2:00: The snoring concerto kicks in, bass section and all. I look over at mi amore, see that he is lying on his back so I give him a gentle tap on his arm (okay, maybe I whack him a good one but at this point can you blame me??) which is his signal to turn on his left side so that his snores will calm down to snorts and we can all get some sleep. I check the clock once again and utter some words that cannot be printed in a family newspaper.
2:30: The dog decides to meander in and begins to shake, stretch and then lick every single part of his body. The slobbery licks make me so nauseated that I threaten to dismember said animal unless he goes to sleep. He looks at me as if I have lost my mind.

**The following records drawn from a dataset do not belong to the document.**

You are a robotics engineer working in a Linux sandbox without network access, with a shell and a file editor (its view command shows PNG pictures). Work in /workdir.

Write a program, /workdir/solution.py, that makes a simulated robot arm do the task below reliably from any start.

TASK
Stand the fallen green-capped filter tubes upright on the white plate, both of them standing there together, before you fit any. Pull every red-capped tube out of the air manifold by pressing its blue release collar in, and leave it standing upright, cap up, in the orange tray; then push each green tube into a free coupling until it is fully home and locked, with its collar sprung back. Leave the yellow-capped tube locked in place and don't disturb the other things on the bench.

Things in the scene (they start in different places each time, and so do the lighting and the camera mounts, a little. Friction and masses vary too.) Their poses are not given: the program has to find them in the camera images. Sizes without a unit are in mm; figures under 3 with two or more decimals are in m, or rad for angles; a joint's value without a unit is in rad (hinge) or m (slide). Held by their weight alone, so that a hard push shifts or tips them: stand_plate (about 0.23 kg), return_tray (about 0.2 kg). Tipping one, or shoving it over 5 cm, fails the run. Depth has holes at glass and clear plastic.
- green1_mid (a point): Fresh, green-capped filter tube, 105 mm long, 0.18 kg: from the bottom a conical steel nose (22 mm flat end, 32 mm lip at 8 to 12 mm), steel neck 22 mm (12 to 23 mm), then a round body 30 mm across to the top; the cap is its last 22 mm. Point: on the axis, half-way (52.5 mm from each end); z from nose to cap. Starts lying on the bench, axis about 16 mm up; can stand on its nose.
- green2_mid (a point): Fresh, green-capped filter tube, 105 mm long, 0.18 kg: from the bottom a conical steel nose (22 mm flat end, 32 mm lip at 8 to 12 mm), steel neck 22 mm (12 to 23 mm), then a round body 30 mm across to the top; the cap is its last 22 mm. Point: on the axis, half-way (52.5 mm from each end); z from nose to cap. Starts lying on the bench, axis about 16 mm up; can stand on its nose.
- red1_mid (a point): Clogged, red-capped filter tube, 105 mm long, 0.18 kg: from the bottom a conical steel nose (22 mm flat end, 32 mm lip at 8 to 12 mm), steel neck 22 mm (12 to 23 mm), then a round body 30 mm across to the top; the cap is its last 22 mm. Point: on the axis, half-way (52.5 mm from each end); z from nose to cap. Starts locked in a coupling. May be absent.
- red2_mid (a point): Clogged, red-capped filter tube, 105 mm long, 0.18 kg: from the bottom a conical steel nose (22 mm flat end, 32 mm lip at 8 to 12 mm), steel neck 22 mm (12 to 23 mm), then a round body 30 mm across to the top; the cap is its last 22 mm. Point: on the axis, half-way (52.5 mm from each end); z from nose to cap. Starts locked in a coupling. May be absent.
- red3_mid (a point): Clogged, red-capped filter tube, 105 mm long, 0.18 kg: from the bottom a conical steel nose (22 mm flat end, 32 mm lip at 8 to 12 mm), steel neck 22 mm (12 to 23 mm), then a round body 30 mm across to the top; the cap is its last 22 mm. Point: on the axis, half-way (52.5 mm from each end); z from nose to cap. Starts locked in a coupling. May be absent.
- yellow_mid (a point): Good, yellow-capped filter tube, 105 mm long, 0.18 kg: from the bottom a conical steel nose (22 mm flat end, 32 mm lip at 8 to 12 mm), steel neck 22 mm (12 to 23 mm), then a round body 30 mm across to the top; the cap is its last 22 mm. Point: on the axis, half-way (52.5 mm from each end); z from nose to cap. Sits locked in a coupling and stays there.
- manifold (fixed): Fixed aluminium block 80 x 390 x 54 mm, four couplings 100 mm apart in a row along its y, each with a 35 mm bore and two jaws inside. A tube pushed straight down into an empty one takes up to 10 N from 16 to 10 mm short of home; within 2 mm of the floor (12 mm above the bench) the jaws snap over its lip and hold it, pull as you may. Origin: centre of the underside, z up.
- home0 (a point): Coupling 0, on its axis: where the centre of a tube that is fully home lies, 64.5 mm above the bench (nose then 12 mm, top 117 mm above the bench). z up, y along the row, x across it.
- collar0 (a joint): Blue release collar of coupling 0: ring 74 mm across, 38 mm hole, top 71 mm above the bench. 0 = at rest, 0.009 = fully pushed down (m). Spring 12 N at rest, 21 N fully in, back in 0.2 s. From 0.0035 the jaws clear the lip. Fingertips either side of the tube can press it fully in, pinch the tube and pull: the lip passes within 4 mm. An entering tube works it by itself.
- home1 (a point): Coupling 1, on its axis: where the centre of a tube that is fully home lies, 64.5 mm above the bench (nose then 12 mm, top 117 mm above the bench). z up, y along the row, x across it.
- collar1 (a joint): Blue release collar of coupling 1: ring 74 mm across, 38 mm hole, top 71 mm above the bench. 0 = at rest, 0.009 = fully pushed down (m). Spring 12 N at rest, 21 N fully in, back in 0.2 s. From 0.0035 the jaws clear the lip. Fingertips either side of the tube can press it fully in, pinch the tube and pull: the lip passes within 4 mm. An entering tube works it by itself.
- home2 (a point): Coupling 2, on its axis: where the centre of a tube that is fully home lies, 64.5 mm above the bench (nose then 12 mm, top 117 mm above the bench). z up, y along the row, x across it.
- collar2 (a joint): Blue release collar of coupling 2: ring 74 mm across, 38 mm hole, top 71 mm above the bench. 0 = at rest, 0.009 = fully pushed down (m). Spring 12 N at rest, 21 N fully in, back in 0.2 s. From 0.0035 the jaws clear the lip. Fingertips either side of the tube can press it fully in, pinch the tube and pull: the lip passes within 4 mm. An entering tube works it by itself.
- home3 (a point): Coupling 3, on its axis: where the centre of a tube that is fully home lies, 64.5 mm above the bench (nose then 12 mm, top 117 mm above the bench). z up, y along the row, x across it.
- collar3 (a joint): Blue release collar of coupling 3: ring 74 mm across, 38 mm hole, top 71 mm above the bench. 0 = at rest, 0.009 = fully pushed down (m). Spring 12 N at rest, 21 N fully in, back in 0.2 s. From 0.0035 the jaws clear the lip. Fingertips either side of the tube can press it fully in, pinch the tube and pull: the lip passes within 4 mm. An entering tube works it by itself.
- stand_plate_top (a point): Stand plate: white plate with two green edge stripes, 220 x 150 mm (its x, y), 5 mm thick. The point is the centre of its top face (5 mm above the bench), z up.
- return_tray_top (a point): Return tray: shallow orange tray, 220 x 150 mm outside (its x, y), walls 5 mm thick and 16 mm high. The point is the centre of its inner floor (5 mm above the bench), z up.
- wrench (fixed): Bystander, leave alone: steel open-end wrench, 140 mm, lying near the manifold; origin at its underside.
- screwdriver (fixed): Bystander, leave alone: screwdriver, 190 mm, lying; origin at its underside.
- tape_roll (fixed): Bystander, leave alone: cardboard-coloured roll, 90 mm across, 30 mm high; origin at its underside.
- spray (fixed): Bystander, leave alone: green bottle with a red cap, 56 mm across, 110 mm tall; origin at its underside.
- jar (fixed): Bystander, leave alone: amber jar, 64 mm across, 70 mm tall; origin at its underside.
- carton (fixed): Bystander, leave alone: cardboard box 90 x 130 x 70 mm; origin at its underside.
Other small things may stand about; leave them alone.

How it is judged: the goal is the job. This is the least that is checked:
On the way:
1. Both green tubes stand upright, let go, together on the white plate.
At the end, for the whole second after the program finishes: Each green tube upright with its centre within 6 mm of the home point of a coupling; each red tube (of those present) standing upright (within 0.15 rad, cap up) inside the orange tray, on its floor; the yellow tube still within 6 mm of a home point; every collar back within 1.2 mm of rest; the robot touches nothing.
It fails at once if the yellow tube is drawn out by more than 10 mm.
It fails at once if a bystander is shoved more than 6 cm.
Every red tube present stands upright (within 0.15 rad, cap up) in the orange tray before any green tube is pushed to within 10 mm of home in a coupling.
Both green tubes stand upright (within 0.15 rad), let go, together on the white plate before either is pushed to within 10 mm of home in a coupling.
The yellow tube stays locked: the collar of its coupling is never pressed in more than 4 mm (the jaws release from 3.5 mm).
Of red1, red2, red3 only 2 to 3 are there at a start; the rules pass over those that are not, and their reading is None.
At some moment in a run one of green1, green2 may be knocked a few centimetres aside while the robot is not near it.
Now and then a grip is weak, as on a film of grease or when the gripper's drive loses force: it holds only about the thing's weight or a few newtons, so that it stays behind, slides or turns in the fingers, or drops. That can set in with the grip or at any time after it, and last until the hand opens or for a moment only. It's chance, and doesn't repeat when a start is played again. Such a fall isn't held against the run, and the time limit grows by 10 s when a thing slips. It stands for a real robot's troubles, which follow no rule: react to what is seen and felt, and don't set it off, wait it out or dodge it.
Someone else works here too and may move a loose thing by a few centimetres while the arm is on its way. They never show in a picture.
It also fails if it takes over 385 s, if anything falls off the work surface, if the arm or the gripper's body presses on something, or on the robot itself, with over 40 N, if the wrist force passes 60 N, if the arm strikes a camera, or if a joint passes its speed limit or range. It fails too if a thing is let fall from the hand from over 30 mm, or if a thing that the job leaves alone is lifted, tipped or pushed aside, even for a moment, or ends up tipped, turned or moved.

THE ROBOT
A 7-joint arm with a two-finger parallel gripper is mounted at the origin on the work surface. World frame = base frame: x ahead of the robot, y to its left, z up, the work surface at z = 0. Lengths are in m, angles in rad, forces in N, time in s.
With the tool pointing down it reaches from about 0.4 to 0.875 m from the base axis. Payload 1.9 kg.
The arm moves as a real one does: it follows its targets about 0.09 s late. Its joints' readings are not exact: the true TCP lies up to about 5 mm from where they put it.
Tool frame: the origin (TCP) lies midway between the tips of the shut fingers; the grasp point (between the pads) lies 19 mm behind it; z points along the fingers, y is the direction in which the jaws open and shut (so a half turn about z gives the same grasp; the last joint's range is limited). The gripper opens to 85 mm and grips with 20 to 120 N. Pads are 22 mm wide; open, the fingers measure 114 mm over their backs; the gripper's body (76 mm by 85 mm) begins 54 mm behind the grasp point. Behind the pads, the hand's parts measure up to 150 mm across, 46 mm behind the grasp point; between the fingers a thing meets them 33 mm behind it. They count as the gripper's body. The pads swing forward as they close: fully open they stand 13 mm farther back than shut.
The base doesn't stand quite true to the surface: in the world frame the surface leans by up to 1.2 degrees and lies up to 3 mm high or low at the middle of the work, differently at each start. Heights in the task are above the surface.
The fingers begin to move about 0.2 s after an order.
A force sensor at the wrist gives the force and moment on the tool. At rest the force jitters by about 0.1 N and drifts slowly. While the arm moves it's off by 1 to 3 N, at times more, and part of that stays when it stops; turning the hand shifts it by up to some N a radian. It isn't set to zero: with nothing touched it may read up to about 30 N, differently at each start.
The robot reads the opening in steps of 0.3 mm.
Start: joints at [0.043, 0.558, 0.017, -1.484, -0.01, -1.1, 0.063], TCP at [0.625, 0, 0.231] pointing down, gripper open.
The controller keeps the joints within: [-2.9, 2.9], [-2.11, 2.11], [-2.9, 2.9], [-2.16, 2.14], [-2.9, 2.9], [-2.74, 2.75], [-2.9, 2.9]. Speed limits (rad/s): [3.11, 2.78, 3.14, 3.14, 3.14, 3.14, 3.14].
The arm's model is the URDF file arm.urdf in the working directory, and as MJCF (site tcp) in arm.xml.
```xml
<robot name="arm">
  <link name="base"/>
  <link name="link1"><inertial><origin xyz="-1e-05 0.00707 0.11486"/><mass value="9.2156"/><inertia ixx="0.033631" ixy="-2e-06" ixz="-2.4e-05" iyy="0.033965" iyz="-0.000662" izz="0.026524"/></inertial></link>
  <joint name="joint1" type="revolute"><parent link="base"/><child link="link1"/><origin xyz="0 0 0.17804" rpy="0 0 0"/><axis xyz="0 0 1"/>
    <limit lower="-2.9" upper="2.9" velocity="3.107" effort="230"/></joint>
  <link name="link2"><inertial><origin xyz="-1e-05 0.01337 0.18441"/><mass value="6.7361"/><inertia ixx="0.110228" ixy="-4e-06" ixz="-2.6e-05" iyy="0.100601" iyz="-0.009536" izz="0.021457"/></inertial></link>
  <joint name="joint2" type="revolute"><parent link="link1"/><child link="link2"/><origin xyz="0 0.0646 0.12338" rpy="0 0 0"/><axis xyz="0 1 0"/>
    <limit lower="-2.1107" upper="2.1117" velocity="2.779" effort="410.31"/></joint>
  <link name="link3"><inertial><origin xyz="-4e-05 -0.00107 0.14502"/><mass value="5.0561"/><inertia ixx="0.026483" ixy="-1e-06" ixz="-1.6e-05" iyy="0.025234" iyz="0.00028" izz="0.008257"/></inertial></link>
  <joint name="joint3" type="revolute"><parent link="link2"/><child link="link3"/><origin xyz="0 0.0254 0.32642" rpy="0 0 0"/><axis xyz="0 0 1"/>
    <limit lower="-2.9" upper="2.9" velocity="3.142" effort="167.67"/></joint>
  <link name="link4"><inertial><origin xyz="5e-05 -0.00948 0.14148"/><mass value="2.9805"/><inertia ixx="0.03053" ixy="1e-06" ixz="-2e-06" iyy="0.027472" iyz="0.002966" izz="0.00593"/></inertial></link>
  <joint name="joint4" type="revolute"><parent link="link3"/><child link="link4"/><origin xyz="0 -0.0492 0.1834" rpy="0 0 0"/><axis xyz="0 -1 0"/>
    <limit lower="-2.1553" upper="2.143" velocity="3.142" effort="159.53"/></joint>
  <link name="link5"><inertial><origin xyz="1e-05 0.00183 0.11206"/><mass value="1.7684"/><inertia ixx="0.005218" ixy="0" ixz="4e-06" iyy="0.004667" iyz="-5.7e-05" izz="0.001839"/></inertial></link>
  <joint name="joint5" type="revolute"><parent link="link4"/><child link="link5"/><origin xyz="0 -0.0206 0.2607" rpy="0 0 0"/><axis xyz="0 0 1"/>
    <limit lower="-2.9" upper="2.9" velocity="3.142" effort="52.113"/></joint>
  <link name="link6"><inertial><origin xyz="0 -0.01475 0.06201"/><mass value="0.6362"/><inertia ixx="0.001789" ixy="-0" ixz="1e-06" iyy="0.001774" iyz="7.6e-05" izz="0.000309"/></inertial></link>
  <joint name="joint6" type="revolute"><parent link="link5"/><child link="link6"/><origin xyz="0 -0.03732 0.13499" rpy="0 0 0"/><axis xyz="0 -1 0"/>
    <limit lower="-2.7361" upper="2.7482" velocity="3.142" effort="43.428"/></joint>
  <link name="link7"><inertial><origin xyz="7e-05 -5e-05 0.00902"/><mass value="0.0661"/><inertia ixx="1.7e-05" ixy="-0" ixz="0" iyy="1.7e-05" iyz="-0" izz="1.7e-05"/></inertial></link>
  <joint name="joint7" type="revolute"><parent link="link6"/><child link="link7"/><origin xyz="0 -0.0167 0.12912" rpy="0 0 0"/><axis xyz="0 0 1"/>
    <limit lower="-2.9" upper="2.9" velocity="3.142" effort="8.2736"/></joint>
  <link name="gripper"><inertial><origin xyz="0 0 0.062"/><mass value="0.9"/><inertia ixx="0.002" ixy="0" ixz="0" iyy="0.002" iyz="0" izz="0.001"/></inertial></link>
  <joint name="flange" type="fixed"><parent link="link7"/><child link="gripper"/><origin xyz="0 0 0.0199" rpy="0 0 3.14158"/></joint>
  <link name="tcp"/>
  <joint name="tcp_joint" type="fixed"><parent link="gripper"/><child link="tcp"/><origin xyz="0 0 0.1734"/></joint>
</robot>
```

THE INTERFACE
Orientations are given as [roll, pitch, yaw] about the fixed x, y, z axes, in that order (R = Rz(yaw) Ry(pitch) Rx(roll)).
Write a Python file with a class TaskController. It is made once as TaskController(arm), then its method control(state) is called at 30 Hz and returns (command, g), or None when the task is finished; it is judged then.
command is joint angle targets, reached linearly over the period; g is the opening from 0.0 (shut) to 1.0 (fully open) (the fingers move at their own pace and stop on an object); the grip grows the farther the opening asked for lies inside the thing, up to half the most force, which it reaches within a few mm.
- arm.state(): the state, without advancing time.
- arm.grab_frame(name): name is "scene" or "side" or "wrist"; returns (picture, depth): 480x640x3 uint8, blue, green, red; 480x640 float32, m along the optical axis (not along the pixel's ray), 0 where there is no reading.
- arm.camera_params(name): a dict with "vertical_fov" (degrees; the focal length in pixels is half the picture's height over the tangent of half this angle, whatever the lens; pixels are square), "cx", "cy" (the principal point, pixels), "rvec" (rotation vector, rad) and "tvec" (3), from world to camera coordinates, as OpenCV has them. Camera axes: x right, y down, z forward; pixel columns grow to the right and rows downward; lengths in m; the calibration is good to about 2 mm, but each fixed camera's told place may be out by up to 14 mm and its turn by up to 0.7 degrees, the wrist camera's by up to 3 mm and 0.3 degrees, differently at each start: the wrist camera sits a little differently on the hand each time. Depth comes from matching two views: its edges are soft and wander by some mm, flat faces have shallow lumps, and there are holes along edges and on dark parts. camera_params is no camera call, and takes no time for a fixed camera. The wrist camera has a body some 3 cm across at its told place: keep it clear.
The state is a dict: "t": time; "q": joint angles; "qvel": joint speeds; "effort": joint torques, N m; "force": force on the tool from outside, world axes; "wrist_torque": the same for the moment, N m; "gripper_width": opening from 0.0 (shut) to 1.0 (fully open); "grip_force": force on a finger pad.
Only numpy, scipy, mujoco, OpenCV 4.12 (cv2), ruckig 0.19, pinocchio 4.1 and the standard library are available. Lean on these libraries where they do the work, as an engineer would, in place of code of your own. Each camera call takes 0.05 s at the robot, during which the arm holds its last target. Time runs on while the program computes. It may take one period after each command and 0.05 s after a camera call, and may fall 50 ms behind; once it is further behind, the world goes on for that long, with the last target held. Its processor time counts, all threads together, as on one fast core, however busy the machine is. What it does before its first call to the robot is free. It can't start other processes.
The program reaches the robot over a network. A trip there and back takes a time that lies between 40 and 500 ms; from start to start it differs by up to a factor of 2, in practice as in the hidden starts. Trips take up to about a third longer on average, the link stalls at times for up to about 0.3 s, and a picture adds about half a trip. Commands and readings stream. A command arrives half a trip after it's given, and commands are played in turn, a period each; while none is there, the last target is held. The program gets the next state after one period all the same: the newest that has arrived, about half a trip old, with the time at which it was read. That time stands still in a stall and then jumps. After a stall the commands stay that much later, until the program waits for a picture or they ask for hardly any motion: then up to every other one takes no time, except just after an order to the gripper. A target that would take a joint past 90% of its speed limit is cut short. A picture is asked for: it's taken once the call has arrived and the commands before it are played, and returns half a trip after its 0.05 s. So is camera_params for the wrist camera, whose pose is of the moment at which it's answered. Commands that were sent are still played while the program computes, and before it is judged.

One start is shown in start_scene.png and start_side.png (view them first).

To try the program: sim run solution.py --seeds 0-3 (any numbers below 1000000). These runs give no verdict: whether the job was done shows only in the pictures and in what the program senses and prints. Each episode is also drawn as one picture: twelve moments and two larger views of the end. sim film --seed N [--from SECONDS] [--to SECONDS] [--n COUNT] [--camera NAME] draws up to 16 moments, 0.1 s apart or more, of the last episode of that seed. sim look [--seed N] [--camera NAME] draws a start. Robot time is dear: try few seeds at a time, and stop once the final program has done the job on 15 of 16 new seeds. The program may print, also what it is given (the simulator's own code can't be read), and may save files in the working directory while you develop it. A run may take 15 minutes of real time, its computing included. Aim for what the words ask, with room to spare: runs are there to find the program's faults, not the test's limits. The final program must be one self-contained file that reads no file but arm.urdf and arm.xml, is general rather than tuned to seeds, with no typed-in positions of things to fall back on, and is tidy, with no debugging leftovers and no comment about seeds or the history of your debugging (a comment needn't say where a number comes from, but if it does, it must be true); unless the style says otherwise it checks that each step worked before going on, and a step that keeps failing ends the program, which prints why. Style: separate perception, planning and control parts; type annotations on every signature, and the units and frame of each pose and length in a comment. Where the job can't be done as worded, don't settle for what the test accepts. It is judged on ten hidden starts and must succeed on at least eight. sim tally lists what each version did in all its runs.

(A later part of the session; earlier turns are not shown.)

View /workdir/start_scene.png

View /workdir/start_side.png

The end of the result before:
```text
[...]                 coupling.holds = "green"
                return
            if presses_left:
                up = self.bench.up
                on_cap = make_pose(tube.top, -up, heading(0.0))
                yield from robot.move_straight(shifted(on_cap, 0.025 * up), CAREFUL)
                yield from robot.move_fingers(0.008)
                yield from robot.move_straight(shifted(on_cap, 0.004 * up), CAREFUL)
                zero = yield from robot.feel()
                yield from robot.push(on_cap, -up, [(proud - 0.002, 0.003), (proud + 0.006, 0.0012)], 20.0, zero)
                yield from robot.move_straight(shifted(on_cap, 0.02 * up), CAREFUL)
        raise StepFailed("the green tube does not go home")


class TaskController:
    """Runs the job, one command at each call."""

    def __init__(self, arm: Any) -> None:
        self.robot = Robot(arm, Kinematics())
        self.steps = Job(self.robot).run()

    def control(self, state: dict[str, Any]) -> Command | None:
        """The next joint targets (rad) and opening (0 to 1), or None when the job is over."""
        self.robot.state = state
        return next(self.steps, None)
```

3:38: I look at the clock and see that I have exactly one hour and 62 minutes left before I have to get up at 5:00. I try to count my blessings (enchiladas sure didn’t work) and all I can come up with is that I may be exhausted but at least the snoring and licking have stopped.
4:45: I finally fall into a deep, deep rejuvenating sleep.
5:00 am: My alarm goes off and when I realize that I have to get up I decide to ignore it and go back to sleep. At that point a cold nose pokes itself into my side demanding to be fed. It’s been a long day’s night.